I'd love to figure out metal casting from 3D prints, that's what's been eluding me lately. I really just need to break down and buy some actual investment plaster and be done with it. But that's neither here nor there, you know?
As for other tips, things I've learned, here's a quick breakdown:
Clean the print surface
Use a little bit of rubbing alcohol to clean up your print bed. It'll remove any oils and dirt you leave behind by touching the print bed. Just wipe it off with a paper towel or something
Prints will fail, be prepared to iterate
You will make mistakes, you will throw out half-printed items because you screwed up, don't get too worked up over it.
Go easy on the infill
Save your filament, just add a few extra layers to the walls and reduce the amount you waste filling a void that doesn't need to be filled. There are always obvious exceptions, but you get the idea.
Start simple, and work your way up
Don't go out and make a super complex multi-part print right out the gate. If you are going to do something complex, make sure it's within your skill set. The dice tower (that castle up above) was done in multiple parts, but they were easy to identify which parts go where and how many should be involved. And they're all held together with magnets, which is AWESOME!!!

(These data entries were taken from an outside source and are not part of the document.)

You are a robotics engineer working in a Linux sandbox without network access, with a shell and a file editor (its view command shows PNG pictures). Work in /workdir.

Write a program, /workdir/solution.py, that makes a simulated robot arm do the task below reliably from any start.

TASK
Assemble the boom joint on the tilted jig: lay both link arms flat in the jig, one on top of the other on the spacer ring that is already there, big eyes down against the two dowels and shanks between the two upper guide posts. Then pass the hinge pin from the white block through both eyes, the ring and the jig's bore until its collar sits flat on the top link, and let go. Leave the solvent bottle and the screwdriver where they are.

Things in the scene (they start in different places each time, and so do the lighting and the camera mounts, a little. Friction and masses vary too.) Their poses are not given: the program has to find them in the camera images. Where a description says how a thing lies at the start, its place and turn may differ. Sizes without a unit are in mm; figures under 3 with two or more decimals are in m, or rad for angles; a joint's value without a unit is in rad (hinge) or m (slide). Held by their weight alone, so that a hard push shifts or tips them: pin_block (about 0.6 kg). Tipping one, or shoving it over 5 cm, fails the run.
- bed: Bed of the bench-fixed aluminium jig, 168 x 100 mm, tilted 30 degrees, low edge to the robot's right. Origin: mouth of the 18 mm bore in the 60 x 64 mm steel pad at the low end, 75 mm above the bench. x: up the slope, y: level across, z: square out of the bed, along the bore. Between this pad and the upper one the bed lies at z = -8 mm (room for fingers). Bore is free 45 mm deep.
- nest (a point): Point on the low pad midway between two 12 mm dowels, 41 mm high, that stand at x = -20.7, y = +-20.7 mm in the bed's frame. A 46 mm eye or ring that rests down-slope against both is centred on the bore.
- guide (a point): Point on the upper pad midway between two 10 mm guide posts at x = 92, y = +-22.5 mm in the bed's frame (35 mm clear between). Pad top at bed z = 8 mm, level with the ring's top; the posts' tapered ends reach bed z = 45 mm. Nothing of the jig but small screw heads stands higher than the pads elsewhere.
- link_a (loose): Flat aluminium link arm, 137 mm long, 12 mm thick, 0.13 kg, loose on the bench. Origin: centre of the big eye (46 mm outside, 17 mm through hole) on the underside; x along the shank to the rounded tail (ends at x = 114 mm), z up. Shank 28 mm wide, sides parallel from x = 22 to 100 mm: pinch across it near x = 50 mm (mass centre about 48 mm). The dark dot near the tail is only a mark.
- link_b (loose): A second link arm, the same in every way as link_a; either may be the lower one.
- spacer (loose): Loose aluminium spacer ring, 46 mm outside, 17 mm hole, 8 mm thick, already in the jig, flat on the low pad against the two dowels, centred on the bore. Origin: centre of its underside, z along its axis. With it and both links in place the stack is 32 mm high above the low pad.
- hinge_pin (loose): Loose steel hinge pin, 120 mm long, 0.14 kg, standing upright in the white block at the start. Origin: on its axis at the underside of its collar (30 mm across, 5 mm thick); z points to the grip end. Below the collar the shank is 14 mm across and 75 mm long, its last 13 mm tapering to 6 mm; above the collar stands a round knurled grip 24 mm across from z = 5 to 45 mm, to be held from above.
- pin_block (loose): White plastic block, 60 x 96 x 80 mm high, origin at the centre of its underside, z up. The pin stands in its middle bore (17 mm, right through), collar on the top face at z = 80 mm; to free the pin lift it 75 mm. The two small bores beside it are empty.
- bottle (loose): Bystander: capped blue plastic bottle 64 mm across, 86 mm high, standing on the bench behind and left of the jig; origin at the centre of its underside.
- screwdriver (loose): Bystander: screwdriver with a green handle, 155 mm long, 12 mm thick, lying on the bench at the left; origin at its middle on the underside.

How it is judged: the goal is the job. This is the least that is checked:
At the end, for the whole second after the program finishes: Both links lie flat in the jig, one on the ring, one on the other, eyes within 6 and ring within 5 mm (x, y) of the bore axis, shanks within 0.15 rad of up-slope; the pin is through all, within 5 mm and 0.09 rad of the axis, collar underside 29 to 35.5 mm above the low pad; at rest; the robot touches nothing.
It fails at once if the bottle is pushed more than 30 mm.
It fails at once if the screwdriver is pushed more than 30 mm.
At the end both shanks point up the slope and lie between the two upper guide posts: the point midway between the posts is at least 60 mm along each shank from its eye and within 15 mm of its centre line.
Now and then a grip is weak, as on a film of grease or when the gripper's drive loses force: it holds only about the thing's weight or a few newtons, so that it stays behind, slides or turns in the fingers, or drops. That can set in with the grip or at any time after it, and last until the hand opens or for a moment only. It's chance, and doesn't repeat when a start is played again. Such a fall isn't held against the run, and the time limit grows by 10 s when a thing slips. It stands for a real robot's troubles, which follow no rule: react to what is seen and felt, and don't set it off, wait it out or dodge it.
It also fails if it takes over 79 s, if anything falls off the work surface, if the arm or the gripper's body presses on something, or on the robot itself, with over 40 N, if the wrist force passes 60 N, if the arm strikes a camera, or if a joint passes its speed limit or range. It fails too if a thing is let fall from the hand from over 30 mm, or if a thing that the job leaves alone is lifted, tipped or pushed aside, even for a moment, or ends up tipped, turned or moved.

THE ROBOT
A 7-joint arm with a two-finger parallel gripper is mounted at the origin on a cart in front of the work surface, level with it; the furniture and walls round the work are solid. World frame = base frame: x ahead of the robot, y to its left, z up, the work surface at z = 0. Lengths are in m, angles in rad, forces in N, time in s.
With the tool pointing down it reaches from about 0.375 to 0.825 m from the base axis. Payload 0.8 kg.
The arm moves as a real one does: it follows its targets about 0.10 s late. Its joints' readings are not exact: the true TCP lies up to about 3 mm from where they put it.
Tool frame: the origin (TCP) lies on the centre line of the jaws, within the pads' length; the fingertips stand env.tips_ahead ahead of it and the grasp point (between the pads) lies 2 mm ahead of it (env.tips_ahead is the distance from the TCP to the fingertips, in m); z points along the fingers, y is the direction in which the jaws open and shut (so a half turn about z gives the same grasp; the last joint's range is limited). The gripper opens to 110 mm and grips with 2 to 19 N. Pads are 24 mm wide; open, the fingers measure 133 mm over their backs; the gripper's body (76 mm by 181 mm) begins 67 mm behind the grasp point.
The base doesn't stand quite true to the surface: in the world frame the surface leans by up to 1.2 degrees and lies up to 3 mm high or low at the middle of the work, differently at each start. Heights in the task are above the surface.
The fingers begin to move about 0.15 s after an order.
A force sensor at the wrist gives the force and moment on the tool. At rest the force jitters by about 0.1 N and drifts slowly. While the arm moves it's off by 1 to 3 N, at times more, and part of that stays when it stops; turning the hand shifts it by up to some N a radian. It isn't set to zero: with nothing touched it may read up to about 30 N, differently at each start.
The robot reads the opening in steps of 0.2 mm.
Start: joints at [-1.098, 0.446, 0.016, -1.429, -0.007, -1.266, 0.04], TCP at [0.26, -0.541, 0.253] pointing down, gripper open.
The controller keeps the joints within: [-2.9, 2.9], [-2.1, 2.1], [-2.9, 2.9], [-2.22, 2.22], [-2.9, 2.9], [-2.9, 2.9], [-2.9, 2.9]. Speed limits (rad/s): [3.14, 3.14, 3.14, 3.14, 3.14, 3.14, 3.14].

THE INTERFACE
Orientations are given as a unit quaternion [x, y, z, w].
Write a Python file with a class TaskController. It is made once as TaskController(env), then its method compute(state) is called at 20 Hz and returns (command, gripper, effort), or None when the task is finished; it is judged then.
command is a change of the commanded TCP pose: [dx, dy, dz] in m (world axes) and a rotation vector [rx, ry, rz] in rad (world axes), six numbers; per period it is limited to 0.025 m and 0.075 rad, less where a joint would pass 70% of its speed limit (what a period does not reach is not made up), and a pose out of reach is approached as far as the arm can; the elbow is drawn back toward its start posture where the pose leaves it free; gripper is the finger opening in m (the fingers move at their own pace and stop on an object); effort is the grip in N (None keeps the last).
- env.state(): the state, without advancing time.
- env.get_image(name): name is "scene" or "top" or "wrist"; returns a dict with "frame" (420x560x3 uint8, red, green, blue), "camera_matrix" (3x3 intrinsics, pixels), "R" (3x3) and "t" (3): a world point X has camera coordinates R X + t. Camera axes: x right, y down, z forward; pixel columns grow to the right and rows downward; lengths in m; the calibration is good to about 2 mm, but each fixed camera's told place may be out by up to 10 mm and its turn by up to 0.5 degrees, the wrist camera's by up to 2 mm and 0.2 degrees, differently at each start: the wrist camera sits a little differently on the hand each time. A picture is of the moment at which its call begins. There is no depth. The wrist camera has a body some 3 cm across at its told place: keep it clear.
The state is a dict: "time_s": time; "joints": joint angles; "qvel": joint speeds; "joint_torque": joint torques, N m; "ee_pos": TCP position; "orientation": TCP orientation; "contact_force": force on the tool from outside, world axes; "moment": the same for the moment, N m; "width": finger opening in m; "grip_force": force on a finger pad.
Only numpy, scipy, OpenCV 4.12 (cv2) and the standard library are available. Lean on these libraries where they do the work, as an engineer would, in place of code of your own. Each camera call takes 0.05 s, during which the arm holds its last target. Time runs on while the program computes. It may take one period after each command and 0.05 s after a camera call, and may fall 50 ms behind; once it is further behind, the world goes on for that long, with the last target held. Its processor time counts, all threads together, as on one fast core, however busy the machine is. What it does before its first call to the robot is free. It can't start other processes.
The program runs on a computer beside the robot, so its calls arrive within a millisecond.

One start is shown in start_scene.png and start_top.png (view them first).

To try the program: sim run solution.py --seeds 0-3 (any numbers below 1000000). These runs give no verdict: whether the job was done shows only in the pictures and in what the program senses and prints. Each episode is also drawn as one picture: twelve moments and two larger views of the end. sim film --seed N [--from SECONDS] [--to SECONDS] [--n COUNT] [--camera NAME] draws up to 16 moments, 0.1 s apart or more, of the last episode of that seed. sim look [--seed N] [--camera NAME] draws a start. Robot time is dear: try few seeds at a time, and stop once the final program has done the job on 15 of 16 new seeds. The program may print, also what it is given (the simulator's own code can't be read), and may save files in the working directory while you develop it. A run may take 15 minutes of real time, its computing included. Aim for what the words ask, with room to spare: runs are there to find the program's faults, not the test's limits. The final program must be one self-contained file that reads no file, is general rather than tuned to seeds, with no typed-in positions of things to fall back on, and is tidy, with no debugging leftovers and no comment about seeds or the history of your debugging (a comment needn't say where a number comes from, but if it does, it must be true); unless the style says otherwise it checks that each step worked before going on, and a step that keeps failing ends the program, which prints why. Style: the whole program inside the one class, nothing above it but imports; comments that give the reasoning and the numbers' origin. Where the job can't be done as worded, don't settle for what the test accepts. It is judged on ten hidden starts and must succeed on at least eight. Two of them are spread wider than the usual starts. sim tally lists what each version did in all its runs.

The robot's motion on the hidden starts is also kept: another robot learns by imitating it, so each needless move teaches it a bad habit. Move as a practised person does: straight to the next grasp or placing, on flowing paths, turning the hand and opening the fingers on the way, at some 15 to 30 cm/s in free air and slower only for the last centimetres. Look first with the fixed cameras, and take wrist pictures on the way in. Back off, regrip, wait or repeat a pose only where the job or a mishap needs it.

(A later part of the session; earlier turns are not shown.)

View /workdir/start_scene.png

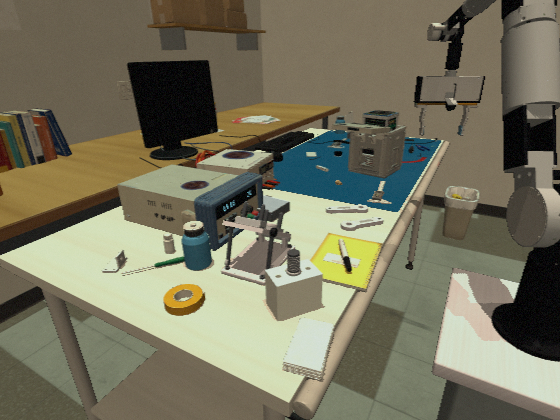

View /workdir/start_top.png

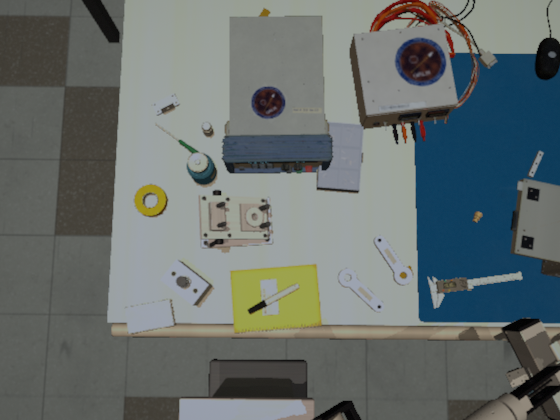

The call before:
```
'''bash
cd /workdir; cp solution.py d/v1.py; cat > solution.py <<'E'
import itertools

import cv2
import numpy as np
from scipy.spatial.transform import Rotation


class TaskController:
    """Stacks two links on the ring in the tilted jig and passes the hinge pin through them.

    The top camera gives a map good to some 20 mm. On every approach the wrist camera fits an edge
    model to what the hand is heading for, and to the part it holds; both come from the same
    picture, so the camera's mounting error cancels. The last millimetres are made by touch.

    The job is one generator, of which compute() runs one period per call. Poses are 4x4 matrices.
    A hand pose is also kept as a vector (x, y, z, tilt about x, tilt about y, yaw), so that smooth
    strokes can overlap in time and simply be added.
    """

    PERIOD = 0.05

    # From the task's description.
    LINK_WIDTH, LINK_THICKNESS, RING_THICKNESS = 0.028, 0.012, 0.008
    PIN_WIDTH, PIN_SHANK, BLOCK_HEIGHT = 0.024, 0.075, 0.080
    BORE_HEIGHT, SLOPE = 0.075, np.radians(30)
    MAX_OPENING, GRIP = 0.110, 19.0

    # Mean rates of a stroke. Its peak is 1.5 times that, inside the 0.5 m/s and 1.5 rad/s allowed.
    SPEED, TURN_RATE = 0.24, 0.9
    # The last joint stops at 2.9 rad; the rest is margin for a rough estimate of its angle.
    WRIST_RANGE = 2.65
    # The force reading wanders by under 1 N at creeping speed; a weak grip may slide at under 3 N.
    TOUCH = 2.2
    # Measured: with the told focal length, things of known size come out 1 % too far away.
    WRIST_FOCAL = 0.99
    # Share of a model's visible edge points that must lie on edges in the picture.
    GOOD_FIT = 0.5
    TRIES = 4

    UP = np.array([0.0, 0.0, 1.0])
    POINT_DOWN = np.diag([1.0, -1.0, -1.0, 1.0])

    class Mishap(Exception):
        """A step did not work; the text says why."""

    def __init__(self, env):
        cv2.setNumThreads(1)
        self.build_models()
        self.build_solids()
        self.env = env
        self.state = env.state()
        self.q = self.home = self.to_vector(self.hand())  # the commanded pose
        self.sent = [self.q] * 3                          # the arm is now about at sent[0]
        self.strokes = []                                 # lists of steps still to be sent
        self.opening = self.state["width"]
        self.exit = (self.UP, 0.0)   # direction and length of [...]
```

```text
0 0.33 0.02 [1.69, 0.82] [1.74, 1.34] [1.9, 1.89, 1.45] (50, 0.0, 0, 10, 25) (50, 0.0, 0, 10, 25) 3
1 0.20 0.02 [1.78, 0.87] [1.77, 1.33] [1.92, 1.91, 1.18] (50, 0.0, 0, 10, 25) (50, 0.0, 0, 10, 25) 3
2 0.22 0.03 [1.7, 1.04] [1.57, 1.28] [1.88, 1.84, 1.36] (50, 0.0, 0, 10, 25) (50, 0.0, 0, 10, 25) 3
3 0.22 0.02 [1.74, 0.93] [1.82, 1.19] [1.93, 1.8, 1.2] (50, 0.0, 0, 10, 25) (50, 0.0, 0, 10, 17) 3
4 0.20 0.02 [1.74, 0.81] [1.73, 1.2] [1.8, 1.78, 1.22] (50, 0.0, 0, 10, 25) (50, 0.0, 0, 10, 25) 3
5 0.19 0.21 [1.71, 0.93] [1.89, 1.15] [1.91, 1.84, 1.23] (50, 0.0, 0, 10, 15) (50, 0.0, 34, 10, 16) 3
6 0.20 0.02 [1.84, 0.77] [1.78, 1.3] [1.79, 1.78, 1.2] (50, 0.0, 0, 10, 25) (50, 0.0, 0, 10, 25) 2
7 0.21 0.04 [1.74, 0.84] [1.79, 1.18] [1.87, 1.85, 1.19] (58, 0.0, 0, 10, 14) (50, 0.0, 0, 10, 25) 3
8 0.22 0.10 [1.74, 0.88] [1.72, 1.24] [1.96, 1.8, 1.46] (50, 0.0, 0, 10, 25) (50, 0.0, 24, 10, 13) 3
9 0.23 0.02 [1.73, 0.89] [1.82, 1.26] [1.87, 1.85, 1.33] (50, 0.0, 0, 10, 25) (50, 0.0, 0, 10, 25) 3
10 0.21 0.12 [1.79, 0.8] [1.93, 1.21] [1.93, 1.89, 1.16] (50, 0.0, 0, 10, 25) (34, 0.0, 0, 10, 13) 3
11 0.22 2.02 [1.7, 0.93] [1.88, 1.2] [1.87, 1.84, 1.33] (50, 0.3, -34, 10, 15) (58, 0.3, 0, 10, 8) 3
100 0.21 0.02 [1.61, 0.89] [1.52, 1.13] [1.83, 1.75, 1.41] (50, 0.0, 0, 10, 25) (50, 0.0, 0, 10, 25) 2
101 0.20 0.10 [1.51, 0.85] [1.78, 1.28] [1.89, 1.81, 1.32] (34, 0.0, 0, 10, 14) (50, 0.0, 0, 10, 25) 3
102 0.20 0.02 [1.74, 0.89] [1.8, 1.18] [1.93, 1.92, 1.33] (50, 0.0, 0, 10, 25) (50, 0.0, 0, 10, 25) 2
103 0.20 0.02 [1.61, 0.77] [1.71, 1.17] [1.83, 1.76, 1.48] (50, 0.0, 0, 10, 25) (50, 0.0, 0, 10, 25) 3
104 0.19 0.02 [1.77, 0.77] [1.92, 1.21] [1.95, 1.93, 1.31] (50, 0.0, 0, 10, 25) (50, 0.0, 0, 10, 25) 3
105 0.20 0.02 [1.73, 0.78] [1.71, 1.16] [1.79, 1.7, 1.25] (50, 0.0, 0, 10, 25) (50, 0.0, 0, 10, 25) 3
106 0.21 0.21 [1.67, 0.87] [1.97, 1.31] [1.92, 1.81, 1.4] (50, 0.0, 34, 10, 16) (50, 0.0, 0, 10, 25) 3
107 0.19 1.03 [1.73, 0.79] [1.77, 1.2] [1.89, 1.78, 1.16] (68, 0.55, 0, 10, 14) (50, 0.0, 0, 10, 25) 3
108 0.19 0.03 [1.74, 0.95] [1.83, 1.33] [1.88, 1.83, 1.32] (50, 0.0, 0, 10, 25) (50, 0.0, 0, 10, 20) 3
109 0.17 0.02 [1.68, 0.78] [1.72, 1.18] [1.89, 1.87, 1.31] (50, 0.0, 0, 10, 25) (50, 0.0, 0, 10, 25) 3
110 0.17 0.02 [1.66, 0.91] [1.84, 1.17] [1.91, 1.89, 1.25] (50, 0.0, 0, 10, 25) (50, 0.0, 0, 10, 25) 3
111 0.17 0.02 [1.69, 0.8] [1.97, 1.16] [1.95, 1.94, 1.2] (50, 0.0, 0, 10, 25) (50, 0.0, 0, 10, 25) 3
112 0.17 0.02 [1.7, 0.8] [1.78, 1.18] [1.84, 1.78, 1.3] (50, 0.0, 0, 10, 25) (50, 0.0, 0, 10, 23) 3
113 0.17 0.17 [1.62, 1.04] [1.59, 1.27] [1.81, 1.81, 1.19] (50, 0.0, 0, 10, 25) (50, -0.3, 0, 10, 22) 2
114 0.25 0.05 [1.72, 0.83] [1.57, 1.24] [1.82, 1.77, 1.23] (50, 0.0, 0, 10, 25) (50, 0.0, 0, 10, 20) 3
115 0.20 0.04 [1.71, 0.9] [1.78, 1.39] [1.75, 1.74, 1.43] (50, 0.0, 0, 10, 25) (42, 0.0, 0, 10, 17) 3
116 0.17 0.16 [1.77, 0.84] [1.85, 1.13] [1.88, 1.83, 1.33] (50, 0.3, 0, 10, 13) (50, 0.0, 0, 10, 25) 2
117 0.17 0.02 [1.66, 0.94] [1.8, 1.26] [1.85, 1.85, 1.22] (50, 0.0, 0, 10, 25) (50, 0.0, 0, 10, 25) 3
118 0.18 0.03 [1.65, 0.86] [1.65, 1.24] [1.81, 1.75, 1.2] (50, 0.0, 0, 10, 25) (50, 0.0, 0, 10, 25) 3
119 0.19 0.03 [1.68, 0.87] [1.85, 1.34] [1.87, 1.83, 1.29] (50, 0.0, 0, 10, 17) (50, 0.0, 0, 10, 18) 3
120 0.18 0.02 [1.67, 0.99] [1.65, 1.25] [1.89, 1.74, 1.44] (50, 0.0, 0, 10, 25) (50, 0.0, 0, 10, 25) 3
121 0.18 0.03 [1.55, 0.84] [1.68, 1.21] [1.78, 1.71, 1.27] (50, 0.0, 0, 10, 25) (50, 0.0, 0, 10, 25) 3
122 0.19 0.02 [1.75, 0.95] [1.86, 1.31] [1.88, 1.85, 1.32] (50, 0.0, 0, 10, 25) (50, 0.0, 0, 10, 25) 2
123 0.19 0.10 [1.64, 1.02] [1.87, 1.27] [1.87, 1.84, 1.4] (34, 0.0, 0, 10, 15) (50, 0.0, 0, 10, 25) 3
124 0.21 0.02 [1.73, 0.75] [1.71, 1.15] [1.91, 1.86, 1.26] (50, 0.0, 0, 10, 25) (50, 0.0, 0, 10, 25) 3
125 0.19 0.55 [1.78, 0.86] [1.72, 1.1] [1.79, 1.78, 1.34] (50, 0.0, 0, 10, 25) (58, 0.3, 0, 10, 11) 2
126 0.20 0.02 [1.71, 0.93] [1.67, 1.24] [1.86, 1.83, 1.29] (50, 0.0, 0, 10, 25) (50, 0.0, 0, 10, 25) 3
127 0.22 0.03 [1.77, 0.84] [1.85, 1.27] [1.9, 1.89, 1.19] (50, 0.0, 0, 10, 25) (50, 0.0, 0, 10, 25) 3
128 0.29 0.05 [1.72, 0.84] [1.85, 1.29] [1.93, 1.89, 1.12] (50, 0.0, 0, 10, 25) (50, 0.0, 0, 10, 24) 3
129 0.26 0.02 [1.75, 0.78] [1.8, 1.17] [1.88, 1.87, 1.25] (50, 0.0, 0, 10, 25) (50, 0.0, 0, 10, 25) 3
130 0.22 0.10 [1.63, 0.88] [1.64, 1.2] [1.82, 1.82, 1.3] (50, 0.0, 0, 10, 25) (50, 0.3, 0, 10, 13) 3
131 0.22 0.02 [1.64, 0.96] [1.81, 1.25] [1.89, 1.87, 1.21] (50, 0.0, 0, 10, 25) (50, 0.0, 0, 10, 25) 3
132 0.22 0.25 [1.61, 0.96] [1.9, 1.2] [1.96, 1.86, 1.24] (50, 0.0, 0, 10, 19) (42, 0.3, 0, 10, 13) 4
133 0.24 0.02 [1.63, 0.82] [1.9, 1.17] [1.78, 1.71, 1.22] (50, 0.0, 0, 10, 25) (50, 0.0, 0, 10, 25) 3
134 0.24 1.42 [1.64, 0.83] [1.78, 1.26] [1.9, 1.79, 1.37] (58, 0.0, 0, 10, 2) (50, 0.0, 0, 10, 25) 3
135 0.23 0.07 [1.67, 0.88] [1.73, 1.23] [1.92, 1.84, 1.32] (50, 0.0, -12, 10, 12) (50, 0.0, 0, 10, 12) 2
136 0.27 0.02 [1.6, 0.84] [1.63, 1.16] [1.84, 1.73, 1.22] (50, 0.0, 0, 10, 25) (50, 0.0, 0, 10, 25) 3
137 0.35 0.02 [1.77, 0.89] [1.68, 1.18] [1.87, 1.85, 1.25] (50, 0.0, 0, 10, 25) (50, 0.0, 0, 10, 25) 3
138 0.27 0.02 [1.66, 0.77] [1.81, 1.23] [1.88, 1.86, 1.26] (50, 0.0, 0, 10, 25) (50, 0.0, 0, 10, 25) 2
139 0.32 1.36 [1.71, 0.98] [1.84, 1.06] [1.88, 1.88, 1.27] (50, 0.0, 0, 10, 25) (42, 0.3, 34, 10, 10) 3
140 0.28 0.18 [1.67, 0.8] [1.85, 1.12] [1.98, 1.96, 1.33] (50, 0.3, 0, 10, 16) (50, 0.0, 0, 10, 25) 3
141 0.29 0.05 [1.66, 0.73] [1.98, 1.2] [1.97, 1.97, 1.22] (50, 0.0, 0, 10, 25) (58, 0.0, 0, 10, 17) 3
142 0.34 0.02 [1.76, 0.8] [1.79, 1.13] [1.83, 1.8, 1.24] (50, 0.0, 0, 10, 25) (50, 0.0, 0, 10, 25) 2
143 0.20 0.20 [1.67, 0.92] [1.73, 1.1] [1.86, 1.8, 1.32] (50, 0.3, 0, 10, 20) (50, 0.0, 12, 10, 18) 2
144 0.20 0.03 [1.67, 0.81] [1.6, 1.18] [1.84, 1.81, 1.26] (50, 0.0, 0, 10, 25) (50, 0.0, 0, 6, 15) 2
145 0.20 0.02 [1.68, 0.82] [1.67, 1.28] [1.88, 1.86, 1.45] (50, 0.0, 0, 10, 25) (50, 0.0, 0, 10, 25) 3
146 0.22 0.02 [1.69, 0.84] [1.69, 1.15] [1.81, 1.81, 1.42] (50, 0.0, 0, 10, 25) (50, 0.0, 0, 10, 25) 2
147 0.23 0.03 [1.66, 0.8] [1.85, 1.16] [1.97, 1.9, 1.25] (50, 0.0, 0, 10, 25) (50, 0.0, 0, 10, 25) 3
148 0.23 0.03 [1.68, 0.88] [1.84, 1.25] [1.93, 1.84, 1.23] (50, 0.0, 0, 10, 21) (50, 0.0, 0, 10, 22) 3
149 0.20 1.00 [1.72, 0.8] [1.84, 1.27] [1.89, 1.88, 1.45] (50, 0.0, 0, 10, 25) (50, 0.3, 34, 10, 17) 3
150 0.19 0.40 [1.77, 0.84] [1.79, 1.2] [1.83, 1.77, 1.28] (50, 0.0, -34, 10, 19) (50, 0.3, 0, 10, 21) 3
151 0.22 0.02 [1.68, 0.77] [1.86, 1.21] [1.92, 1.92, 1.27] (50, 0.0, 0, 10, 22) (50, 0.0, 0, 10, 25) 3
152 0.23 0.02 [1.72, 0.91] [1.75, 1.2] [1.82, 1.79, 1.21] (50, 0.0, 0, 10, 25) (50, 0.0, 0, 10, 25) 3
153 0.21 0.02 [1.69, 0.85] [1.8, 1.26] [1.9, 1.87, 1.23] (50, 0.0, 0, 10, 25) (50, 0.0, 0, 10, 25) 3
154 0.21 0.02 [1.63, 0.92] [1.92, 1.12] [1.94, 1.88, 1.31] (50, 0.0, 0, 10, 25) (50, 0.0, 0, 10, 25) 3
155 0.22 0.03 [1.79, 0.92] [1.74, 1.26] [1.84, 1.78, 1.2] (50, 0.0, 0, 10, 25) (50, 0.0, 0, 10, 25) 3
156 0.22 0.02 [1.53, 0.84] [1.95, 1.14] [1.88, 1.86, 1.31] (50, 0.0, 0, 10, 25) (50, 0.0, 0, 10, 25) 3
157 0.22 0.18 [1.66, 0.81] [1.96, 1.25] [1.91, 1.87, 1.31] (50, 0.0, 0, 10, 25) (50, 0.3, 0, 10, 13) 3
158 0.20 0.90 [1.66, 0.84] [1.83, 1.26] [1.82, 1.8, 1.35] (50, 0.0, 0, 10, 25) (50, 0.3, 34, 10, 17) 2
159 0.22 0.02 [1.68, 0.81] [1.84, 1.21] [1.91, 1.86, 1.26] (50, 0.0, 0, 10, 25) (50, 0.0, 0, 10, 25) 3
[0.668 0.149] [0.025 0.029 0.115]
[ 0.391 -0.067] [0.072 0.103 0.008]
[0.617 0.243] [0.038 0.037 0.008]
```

Remix other people's ideas
One of the neat things about Thingiverse is that people are encouraged to take items that people make, and remix them, change them, and iterate. All of my designs that I've uploaded have been modifications of designs other people have made. Modifying the designs that others have made is a good way to learn how to start working in whatever tools you decide to use. Windows 10 has a surprisingly robust 3D Builder app in the app store. I use that and TinkerCAD to make a lot of my models. Other people use Blender, zBrush, SketchUP, or other applications. There's no one right way to do anything in the 3D printing space, just find what works for you and go with it.
Not all filaments are the same
When you're looking at filament printers, you'll see PLA, PETG, ABS, PVA, and a whole bunch of other types. Most 3D printing uses PLA or PETG. They're the most common, cheapest, and easiest to work with. Different brands of filament will also behave differently. Some might be better for prototyping, while others might be better for high quality prints that you would sell or use for miniatures games. You'll need to experiment to find the brands that work best for you. Personally, I like the Inland PLA+ from Micro Center for general purpose printing. It's not super high end, but it's inexpensive and it works really really well for what I want it to do. There are other times I prefer using the TTYT Silk PLA, because I get better fine detail out of it. It's also significantly more expensive, so I don't use it nearly as often.
If you don't know how to do something, check YouTube
When it comes to 3D printer maintenance, there's a fair amount that you will need to do. It's not easy, and it can get a bit dicey if you don't know what you're doing. For example, you need to heat up the nozzle before replacing it. If you didn't know that, you'd have yourself a really bad time later. It doesn't end well. There's umpteen maintenance guides on Youtube, with everything you'll need to know. Also, a couple channels worth following:
- 3D Printing Nerd: He does reviews, tutorials, and general information about 3D printing. Good guy, informative, and entertaining.
- Thomas Sanladerer: He gets a bit more technical, but he's a wealth of information and science-y shit. Good guy, too!
- The Maker's Muse: These guys also spend a lot of time doing cool stuff with their 3D Printers, but they also help new folks getting started. Good wealth of information here, too!
And with that, I think I should probably wrap this up. Is it worth getting a 3D printer? I think so. They're fun, you can make lots of cool shit, and it's fun to hold something you designed. Should you do it? That's up to you!